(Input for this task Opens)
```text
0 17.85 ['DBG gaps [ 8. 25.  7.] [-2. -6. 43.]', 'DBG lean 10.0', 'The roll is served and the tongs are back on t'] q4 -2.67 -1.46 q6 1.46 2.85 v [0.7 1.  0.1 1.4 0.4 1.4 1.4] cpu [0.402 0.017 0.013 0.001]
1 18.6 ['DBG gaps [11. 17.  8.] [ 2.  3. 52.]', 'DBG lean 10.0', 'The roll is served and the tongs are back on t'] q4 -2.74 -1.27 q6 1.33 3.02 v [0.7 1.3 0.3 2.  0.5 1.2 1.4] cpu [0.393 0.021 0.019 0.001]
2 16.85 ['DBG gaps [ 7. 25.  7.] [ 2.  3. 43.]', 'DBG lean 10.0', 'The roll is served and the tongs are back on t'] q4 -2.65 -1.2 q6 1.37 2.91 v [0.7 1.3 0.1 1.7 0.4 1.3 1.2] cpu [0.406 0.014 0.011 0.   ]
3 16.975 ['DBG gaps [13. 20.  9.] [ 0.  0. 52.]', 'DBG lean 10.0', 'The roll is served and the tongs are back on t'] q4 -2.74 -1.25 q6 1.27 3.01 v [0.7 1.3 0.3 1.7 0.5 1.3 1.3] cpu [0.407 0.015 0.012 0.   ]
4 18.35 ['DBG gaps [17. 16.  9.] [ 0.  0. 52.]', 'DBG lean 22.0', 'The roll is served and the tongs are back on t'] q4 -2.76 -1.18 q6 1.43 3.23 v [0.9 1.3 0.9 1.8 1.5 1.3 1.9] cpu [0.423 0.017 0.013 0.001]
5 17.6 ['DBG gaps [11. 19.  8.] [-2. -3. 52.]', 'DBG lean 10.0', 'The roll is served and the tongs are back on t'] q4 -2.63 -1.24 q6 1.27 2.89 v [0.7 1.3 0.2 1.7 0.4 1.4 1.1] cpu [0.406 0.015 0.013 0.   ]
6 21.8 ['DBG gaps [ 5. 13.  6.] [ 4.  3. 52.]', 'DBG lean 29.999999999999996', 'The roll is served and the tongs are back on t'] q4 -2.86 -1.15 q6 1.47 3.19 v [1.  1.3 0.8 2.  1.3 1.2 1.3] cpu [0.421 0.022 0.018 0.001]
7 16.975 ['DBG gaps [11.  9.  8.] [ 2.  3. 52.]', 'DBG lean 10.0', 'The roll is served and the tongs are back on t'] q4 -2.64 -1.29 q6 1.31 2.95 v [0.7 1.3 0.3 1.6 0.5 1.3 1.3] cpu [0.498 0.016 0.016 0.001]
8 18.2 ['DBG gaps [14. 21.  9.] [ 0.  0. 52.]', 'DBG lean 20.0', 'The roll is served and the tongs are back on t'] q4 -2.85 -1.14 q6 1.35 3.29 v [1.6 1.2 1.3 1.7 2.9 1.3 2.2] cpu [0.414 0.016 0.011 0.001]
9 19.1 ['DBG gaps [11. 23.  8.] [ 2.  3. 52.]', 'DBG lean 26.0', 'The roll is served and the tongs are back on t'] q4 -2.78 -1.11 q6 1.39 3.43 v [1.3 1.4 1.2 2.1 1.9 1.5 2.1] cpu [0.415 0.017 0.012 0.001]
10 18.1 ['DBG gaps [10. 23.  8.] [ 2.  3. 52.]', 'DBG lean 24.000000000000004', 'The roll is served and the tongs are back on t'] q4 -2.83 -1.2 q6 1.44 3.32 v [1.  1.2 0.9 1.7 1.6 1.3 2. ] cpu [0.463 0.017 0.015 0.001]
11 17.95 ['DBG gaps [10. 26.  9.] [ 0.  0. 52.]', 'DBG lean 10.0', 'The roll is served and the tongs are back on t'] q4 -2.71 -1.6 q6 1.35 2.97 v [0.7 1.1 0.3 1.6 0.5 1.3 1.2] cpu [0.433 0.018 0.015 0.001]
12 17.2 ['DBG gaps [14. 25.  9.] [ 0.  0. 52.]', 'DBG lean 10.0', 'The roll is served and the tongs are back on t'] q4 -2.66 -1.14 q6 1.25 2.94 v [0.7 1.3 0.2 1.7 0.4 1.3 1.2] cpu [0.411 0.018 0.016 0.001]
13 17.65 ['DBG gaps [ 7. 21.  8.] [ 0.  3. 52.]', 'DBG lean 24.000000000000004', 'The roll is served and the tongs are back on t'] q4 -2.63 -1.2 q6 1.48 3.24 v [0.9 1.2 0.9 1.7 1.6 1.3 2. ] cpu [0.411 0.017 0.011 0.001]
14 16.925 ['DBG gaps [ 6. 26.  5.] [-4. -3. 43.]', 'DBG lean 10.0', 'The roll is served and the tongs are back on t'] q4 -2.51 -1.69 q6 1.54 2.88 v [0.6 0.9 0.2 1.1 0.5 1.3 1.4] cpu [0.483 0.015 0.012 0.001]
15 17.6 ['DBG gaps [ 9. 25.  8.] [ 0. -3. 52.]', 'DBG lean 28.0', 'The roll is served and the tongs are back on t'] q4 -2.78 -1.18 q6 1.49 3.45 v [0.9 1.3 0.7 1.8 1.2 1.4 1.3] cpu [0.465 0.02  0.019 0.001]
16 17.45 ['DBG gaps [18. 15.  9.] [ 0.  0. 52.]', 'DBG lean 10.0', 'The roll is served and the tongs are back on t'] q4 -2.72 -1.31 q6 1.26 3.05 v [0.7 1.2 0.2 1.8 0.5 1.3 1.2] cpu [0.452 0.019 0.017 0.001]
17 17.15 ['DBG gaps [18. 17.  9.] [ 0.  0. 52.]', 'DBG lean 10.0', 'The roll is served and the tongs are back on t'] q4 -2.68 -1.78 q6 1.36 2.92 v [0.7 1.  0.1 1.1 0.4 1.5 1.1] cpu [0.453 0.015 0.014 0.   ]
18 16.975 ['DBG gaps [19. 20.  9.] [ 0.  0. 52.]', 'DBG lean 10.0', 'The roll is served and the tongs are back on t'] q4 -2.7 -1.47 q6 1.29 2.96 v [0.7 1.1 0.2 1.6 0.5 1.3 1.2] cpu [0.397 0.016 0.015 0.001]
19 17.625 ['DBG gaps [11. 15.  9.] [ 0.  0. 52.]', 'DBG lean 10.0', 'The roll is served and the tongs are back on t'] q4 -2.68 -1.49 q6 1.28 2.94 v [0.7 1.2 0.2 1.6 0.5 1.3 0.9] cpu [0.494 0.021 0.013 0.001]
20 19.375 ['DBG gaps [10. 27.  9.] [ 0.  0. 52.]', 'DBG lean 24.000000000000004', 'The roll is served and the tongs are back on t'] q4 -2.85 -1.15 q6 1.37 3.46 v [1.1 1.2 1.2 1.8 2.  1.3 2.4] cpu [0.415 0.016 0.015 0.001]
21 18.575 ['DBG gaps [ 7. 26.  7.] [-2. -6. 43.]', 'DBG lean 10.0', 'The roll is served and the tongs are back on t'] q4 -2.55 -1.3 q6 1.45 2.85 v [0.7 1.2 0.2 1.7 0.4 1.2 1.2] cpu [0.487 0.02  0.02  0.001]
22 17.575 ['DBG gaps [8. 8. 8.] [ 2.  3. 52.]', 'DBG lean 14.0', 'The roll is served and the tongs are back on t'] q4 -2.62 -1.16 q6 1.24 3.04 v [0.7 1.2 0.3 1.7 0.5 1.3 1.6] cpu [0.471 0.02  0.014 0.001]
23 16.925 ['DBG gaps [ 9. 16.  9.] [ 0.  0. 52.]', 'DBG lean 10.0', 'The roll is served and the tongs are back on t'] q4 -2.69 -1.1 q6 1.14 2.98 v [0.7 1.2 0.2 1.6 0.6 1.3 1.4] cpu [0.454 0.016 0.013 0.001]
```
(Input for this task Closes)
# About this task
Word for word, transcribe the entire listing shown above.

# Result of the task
```text
0 17.85 ['DBG gaps [ 8. 25.  7.] [-2. -6. 43.]', 'DBG lean 10.0', 'The roll is served and the tongs are back on t'] q4 -2.67 -1.46 q6 1.46 2.85 v [0.7 1.  0.1 1.4 0.4 1.4 1.4] cpu [0.402 0.017 0.013 0.001]
1 18.6 ['DBG gaps [11. 17.  8.] [ 2.  3. 52.]', 'DBG lean 10.0', 'The roll is served and the tongs are back on t'] q4 -2.74 -1.27 q6 1.33 3.02 v [0.7 1.3 0.3 2.  0.5 1.2 1.4] cpu [0.393 0.021 0.019 0.001]
2 16.85 ['DBG gaps [ 7. 25.  7.] [ 2.  3. 43.]', 'DBG lean 10.0', 'The roll is served and the tongs are back on t'] q4 -2.65 -1.2 q6 1.37 2.91 v [0.7 1.3 0.1 1.7 0.4 1.3 1.2] cpu [0.406 0.014 0.011 0.   ]
3 16.975 ['DBG gaps [13. 20.  9.] [ 0.  0. 52.]', 'DBG lean 10.0', 'The roll is served and the tongs are back on t'] q4 -2.74 -1.25 q6 1.27 3.01 v [0.7 1.3 0.3 1.7 0.5 1.3 1.3] cpu [0.407 0.015 0.012 0.   ]
4 18.35 ['DBG gaps [17. 16.  9.] [ 0.  0. 52.]', 'DBG lean 22.0', 'The roll is served and the tongs are back on t'] q4 -2.76 -1.18 q6 1.43 3.23 v [0.9 1.3 0.9 1.8 1.5 1.3 1.9] cpu [0.423 0.017 0.013 0.001]
5 17.6 ['DBG gaps [11. 19.  8.] [-2. -3. 52.]', 'DBG lean 10.0', 'The roll is served and the tongs are back on t'] q4 -2.63 -1.24 q6 1.27 2.89 v [0.7 1.3 0.2 1.7 0.4 1.4 1.1] cpu [0.406 0.015 0.013 0.   ]
6 21.8 ['DBG gaps [ 5. 13.  6.] [ 4.  3. 52.]', 'DBG lean 29.999999999999996', 'The roll is served and the tongs are back on t'] q4 -2.86 -1.15 q6 1.47 3.19 v [1.  1.3 0.8 2.  1.3 1.2 1.3] cpu [0.421 0.022 0.018 0.001]
7 16.975 ['DBG gaps [11.  9.  8.] [ 2.  3. 52.]', 'DBG lean 10.0', 'The roll is served and the tongs are back on t'] q4 -2.64 -1.29 q6 1.31 2.95 v [0.7 1.3 0.3 1.6 0.5 1.3 1.3] cpu [0.498 0.016 0.016 0.001]
8 18.2 ['DBG gaps [14. 21.  9.] [ 0.  0. 52.]', 'DBG lean 20.0', 'The roll is served and the tongs are back on t'] q4 -2.85 -1.14 q6 1.35 3.29 v [1.6 1.2 1.3 1.7 2.9 1.3 2.2] cpu [0.414 0.016 0.011 0.001]
9 19.1 ['DBG gaps [11. 23.  8.] [ 2.  3. 52.]', 'DBG lean 26.0', 'The roll is served and the tongs are back on t'] q4 -2.78 -1.11 q6 1.39 3.43 v [1.3 1.4 1.2 2.1 1.9 1.5 2.1] cpu [0.415 0.017 0.012 0.001]
10 18.1 ['DBG gaps [10. 23.  8.] [ 2.  3. 52.]', 'DBG lean 24.000000000000004', 'The roll is served and the tongs are back on t'] q4 -2.83 -1.2 q6 1.44 3.32 v [1.  1.2 0.9 1.7 1.6 1.3 2. ] cpu [0.463 0.017 0.015 0.001]
11 17.95 ['DBG gaps [10. 26.  9.] [ 0.  0. 52.]', 'DBG lean 10.0', 'The roll is served and the tongs are back on t'] q4 -2.71 -1.6 q6 1.35 2.97 v [0.7 1.1 0.3 1.6 0.5 1.3 1.2] cpu [0.433 0.018 0.015 0.001]
12 17.2 ['DBG gaps [14. 25.  9.] [ 0.  0. 52.]', 'DBG lean 10.0', 'The roll is served and the tongs are back on t'] q4 -2.66 -1.14 q6 1.25 2.94 v [0.7 1.3 0.2 1.7 0.4 1.3 1.2] cpu [0.411 0.018 0.016 0.001]
13 17.65 ['DBG gaps [ 7. 21.  8.] [ 0.  3. 52.]', 'DBG lean 24.000000000000004', 'The roll is served and the tongs are back on t'] q4 -2.63 -1.2 q6 1.48 3.24 v [0.9 1.2 0.9 1.7 1.6 1.3 2. ] cpu [0.411 0.017 0.011 0.001]
14 16.925 ['DBG gaps [ 6. 26.  5.] [-4. -3. 43.]', 'DBG lean 10.0', 'The roll is served and the tongs are back on t'] q4 -2.51 -1.69 q6 1.54 2.88 v [0.6 0.9 0.2 1.1 0.5 1.3 1.4] cpu [0.483 0.015 0.012 0.001]
15 17.6 ['DBG gaps [ 9. 25.  8.] [ 0. -3. 52.]', 'DBG lean 28.0', 'The roll is served and the tongs are back on t'] q4 -2.78 -1.18 q6 1.49 3.45 v [0.9 1.3 0.7 1.8 1.2 1.4 1.3] cpu [0.465 0.02  0.019 0.001]
16 17.45 ['DBG gaps [18. 15.  9.] [ 0.  0. 52.]', 'DBG lean 10.0', 'The roll is served and the tongs are back on t'] q4 -2.72 -1.31 q6 1.26 3.05 v [0.7 1.2 0.2 1.8 0.5 1.3 1.2] cpu [0.452 0.019 0.017 0.001]
17 17.15 ['DBG gaps [18. 17.  9.] [ 0.  0. 52.]', 'DBG lean 10.0', 'The roll is served and the tongs are back on t'] q4 -2.68 -1.78 q6 1.36 2.92 v [0.7 1.  0.1 1.1 0.4 1.5 1.1] cpu [0.453 0.015 0.014 0.   ]
18 16.975 ['DBG gaps [19. 20.  9.] [ 0.  0. 52.]', 'DBG lean 10.0', 'The roll is served and the tongs are back on t'] q4 -2.7 -1.47 q6 1.29 2.96 v [0.7 1.1 0.2 1.6 0.5 1.3 1.2] cpu [0.397 0.016 0.015 0.001]
19 17.625 ['DBG gaps [11. 15.  9.] [ 0.  0. 52.]', 'DBG lean 10.0', 'The roll is served and the tongs are back on t'] q4 -2.68 -1.49 q6 1.28 2.94 v [0.7 1.2 0.2 1.6 0.5 1.3 0.9] cpu [0.494 0.021 0.013 0.001]
20 19.375 ['DBG gaps [10. 27.  9.] [ 0.  0. 52.]', 'DBG lean 24.000000000000004', 'The roll is served and the tongs are back on t'] q4 -2.85 -1.15 q6 1.37 3.46 v [1.1 1.2 1.2 1.8 2.  1.3 2.4] cpu [0.415 0.016 0.015 0.001]
21 18.575 ['DBG gaps [ 7. 26.  7.] [-2. -6. 43.]', 'DBG lean 10.0', 'The roll is served and the tongs are back on t'] q4 -2.55 -1.3 q6 1.45 2.85 v [0.7 1.2 0.2 1.7 0.4 1.2 1.2] cpu [0.487 0.02  0.02  0.001]
22 17.575 ['DBG gaps [8. 8. 8.] [ 2.  3. 52.]', 'DBG lean 14.0', 'The roll is served and the tongs are back on t'] q4 -2.62 -1.16 q6 1.24 3.04 v [0.7 1.2 0.3 1.7 0.5 1.3 1.6] cpu [0.471 0.02  0.014 0.001]
23 16.925 ['DBG gaps [ 9. 16.  9.] [ 0.  0. 52.]', 'DBG lean 10.0', 'The roll is served and the tongs are back on t'] q4 -2.69 -1.1 q6 1.14 2.98 v [0.7 1.2 0.2 1.6 0.6 1.3 1.4] cpu [0.454 0.016 0.013 0.001]
```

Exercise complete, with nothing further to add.